En 2001, Cabañas, con su característico look de anillos y cadenas de oro, andaba siempre con la pistola en una mano y la bolsita de pegamento en la otra. Una vez, manejando una moto por las calles de los monoblocks, un perro callejero lo corrió, y de un tarascón le pinchó la cubierta de atrás. Cabañas frenó, apagó la moto, sacó la pistola y lo mató de un tiro. Por la única razón que dejaba su uniforme era por el fútbol en su barrio. Cuando escuchaba el ruido de una pelota picando en la tierra de los potreros, dejaba todo a un costado y se ponía a jugar.
UN CEMENTERIO DE POBRES
Hace calor en el distrito de Tres de Febrero. Es un día cualquiera de septiembre en un cementerio público del Conurbano, en el que hay feo olor. Aquí descansan todos los pobres de Buenos Aires. En el casillero 57, de la fila 10, está la tumba de Cabañas. La foto lo muestra contento, con el pelo bien peinado y cortito, prolijo. Alrededor hay rosarios, mensajes de amigos, botellas, cigarrillos de tabaco y de mariguana. Aquí lo despidieron a los tiros. Aquí llegó un micro de amigos para darle el último adiós, tan alejado de lo que pudo ser y no fue. Aquí descansa. Desde aquí ve todo. Ve que en Europa, la Juventus de Carlitos Tévez se queda fuera de la Champions ante el Galatasaray. Perdió faltando cinco minutos para el final. Aunque su amigo de pibes ya es el máximo goleador del calcio.
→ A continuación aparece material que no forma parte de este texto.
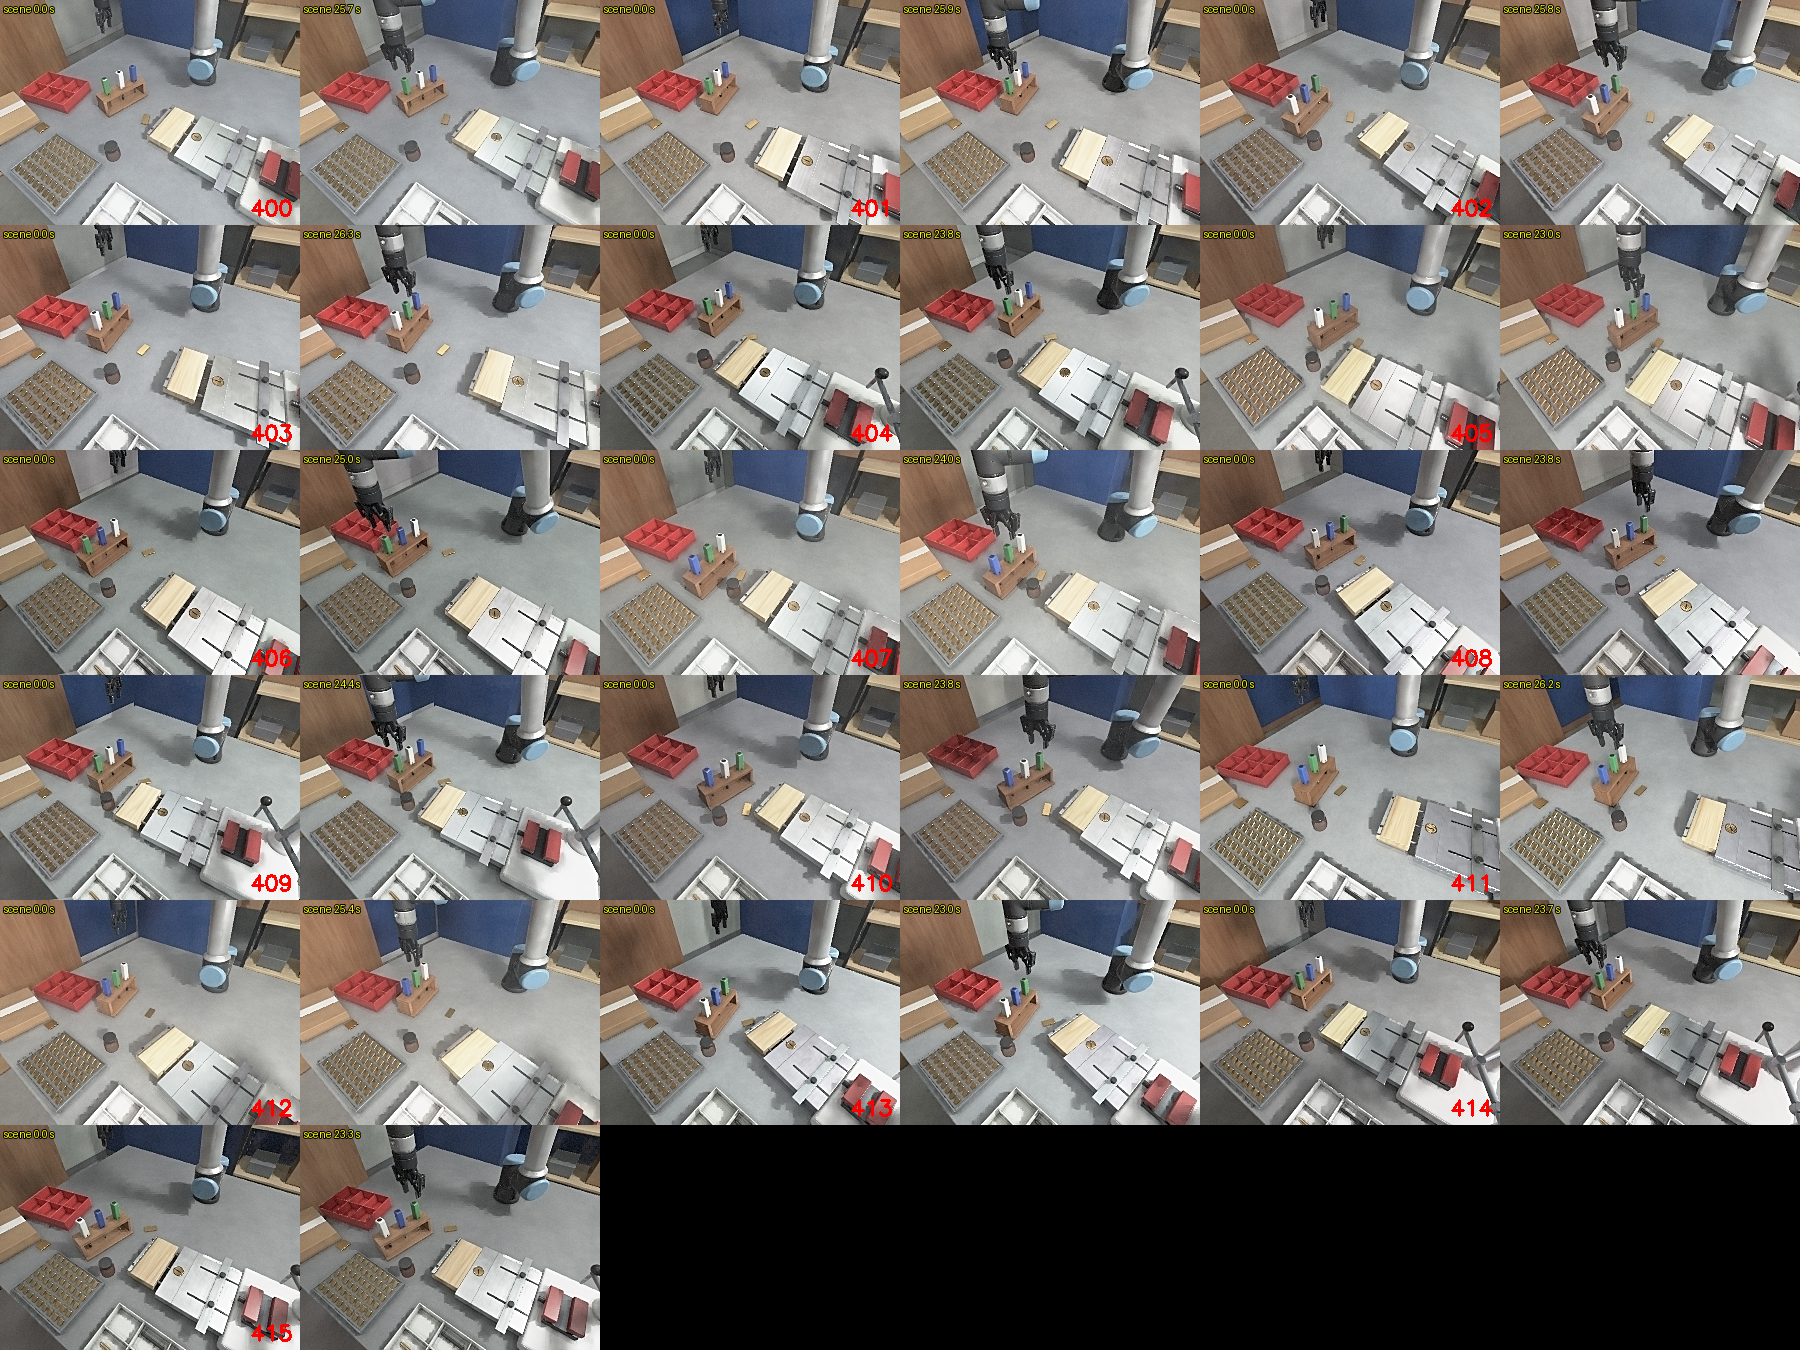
Igual, si Cabañas hubiera estado, a lo mejor, habría entrado por la derecha, dando indicaciones a sus compañeros, como lo hacía cuando jugaba en All Boys, con la camiseta blanca y negra, igual a la de la Juve. Habría recibido la pelota del enganche, por la izquierda, y Tévez habría puteado porque otra vez estaba solo por la derecha. Y Cabañas con la pelota en los pies. Y Cabañas con todo el potrero encima, definiría a un costado del palo, con un toque suave, con un pase a la red, para que la pelota entrara despacio. Y luego habría buscado a Carlitos, con el que pateaba piedritas descalzo en Fuerte Apache y decían ser mejores amigos, para darle un abrazo como se daban jugando en la 84 de All Boys. Habría sido, pero no, no salió, no pudo ser.